Family and friends organize foot search for missing Blackduck man
Family and friends are taking the search for a missing Blackduck man onto local roads and woods, keeping an active case in the public eye.

Family and friends are organizing a foot search for a missing Blackduck man, a sign that the case is still drawing active community concern in Beltrami County. The publicly visible preview for the Lakeland PBS item does not identify the man by name, give a precise route, or say how many volunteers are expected, but it makes clear that loved ones are still pushing the search forward.
That matters in a county where missing-person cases can stay open for months and rely on sustained public attention. In a separate Beltrami County case, authorities sought help finding 31-year-old Corey Adam Bryant after he was last seen in Bemidji on Dec. 19, 2025. Bryant had reportedly been in contact with family as recently as late January 2026, and the Beltrami County Sheriff’s Office said it had followed several leads without being able to make contact.
The county has also said before that searches in missing-person cases can include drones and K-9 units, alongside ground searches by friends, family and deputies. In one earlier release, Beltrami County urged residents to check their land, outbuildings and abandoned vehicles, a reminder of how much of rural northern Minnesota can be hidden from view once someone is out of contact.
The sheriff’s office also runs the Beltrami County Emergency Communications Center, which operates 24 hours a day, seven days a week. That makes it the main public-safety hub for tips and urgent information tied to a missing-person case, especially when search activity spreads across roads, woods and private property around Blackduck and the surrounding countryside.

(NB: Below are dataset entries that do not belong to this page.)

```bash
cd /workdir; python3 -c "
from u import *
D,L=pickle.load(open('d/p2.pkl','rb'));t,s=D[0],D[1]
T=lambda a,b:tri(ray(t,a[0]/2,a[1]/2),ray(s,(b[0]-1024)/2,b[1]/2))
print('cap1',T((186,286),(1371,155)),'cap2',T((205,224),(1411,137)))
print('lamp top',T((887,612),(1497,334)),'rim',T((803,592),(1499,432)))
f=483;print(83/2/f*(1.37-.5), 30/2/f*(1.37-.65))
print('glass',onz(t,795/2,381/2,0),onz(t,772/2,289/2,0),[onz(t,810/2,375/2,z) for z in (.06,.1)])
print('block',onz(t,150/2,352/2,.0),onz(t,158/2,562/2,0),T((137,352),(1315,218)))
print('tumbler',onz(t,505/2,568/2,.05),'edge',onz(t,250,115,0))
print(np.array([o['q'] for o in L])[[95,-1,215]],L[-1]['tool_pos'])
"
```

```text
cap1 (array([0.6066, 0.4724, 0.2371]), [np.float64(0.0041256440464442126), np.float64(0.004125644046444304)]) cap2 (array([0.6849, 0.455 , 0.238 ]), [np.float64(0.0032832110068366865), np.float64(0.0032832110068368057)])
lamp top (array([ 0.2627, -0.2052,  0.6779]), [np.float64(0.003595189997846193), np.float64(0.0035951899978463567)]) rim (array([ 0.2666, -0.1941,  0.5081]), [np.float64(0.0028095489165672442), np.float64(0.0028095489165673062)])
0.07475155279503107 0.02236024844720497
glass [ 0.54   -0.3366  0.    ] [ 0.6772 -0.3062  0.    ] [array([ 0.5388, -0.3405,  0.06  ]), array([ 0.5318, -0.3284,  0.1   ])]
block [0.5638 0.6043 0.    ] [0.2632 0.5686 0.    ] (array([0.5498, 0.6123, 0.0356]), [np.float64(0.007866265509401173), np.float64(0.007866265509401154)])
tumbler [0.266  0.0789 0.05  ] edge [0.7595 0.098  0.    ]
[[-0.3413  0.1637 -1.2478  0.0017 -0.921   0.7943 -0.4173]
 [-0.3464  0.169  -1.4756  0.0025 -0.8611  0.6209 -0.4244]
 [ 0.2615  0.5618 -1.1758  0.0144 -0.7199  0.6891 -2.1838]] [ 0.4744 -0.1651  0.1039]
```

State guidance from the Minnesota Missing and Unidentified Persons Clearinghouse says a missing person must first be reported to local law enforcement and entered into the National Crime Information Center database. For families in Beltrami County, that formal process is often only the beginning; the Blackduck foot search shows how relatives and friends continue pressing for answers long after the first report is made.
For now, the clearest verified picture is that the search remains community-driven, active and unresolved. Even without a named subject or a mapped route in the preview, the effort signals that people close to the missing man are still working to keep his case visible in Blackduck and across Beltrami County.